J’ai trente et un ans. Je vis seul et je travaille à distance. Dans la maison d’en face habitait depuis des années Madeleine, une femme calme et soigneuse qui avait fêté ses soixante-seize ans. Depuis quelque temps, elle sortait de moins en moins. Puis elle avait cessé de quitter son lit. Je voyais bien que personne ne venait la voir pendant des semaines, que ses fenêtres restaient noires même les jours de fête, et que son visage devenait chaque jour plus fragile.
Lorsque j’ai décidé de l’installer dans la chambre libre de ma maison, sa famille est soudain réapparue. Son neveu Julien s’est précipité sur le perron et, dès qu’il m’a aperçu, il s’est mis à crier :
— Tu te rends compte de ce que tu fais ? Tu crois vraiment qu’on ne comprend pas pourquoi tu l’as amenée chez toi ?
— Parle moins fort, ai-je répondu. Elle n’a pas besoin de ça en ce moment.
— Ne joue pas au grand sauveur généreux, a-t-il lancé. C’est son appartement que tu veux ? Ou ses économies ? Tu as décidé de profiter du fait qu’elle est gravement malade ?
Une femme est apparue derrière lui. C’était probablement sa cousine.

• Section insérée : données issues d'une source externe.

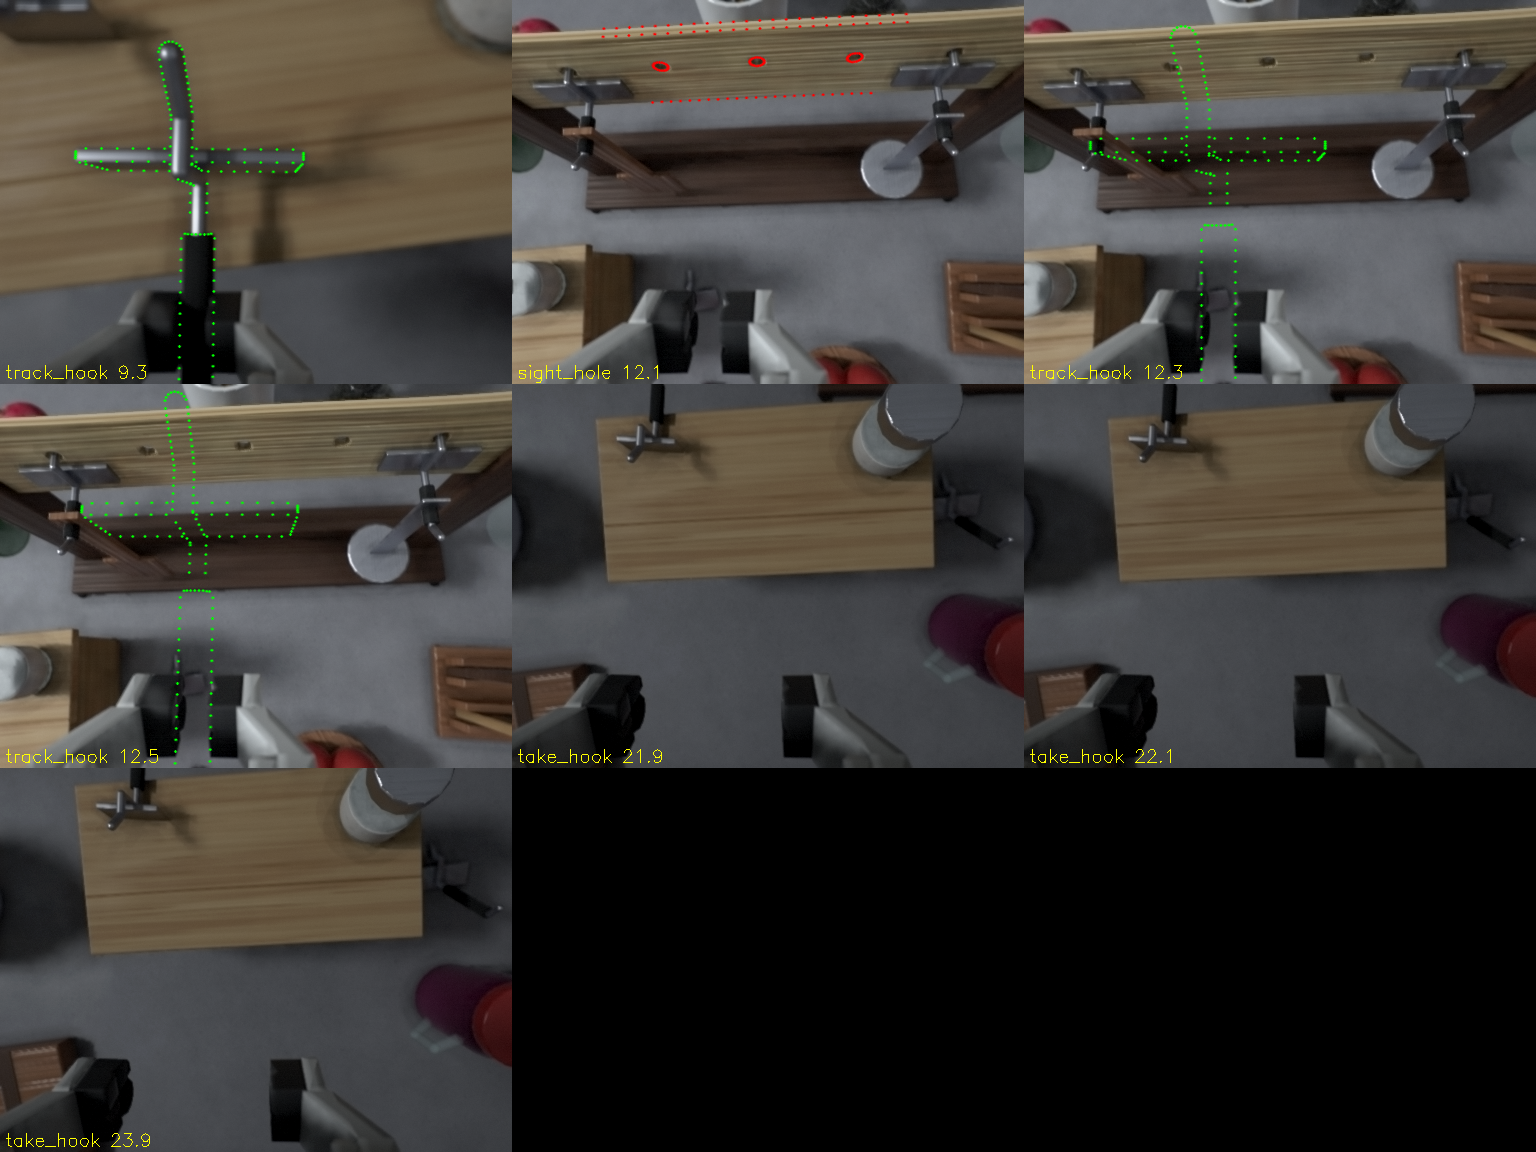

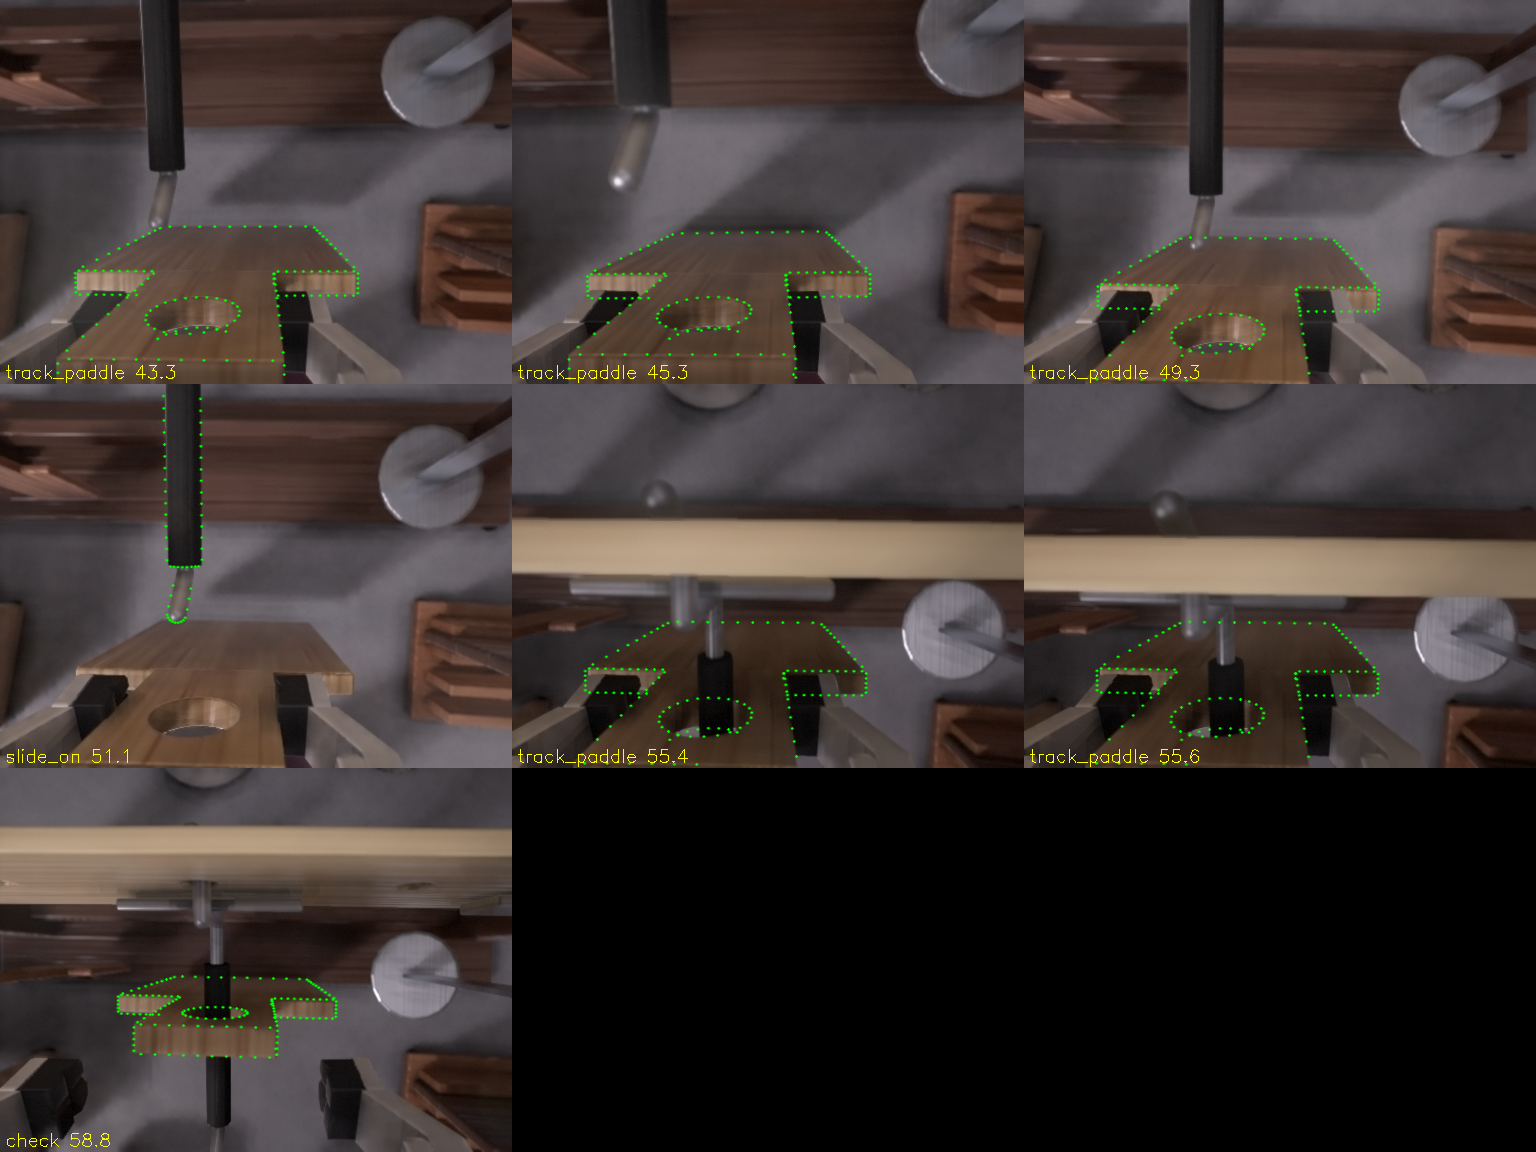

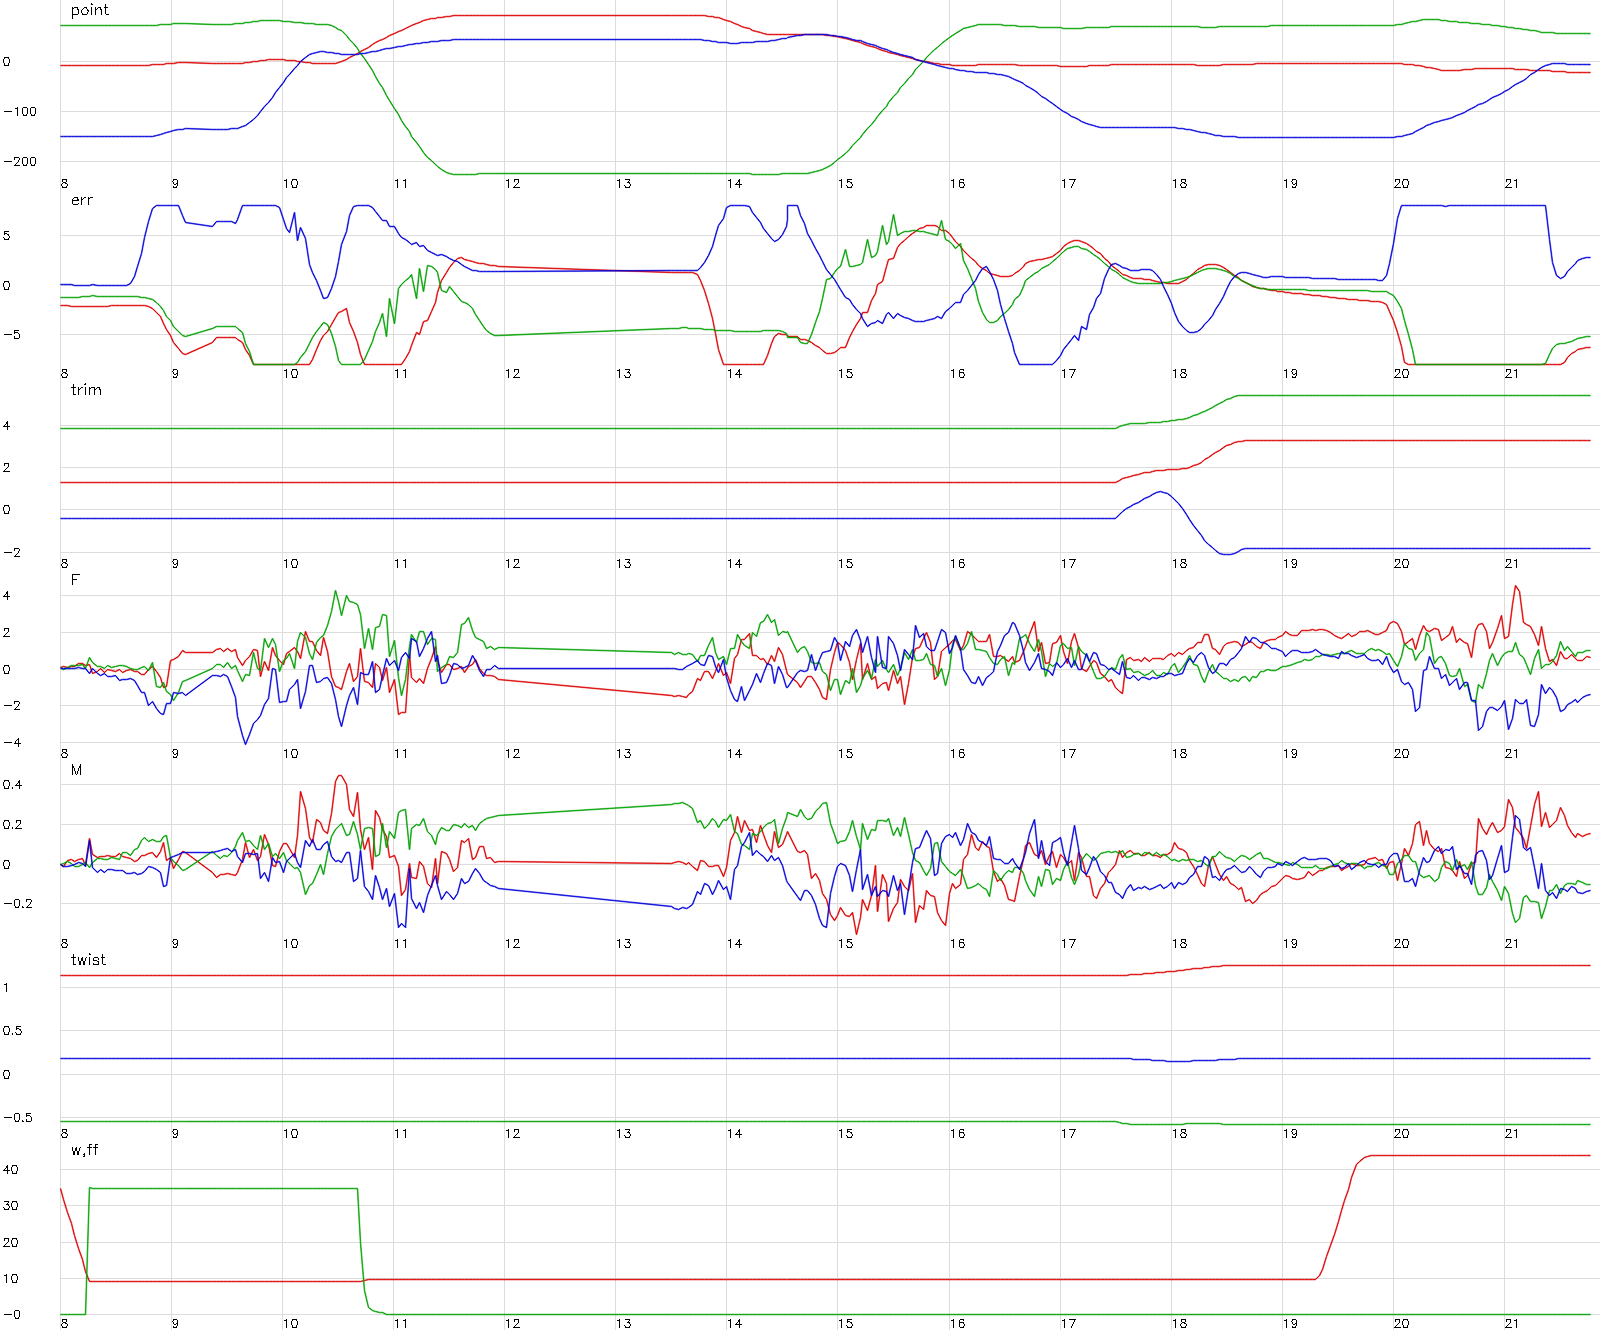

— Nous irons à la police, a-t-elle déclaré. Nous connaissons très bien ce genre de personnes. Elles commencent par prétendre qu’elles aident une vieille femme isolée, puis, comme par hasard, elles finissent par récupérer son logement, ses comptes et tout son héritage.
Je les ai regardés sans répondre.
Pendant cinq ans, je ne les avais jamais vus devant la maison de Madeleine. Ils n’étaient venus ni pour son anniversaire, ni pour les fêtes, ni même simplement pour partager une tasse de thé avec elle.
Et pourtant, ils se tenaient maintenant sur mon perron, parlant plus fort que tout le monde de l’inquiétude qu’ils éprouvaient pour elle.
— Où étiez-vous avant ? ai-je demandé.
Julien a rougi de colère.
— Cela ne te regarde pas. C’est notre tante.
— Justement, ai-je répondu d’un ton posé. Alors pourquoi est-ce moi qui suis resté près d’elle durant tous ces mois ? Pourquoi aucun de vous n’est-il venu ?
Ils ont continué à me menacer. Ils ont parlé de police, d’avocats et de services de protection. Ils affirmaient que j’avais volontairement gagné la confiance d’une femme âgée afin de mettre la main sur ses biens.
Je n’ai même pas essayé de les convaincre.
Chaque matin, je vérifiais que Madeleine avait pris ses médicaments. Je l’aidais à manger, renouvelais l’eau près de son lit, arrangeais ses oreillers et remontais sa couverture.
Et chaque soir, à neuf heures précises, je rapprochais une chaise de son lit avant de m’asseoir auprès d’elle.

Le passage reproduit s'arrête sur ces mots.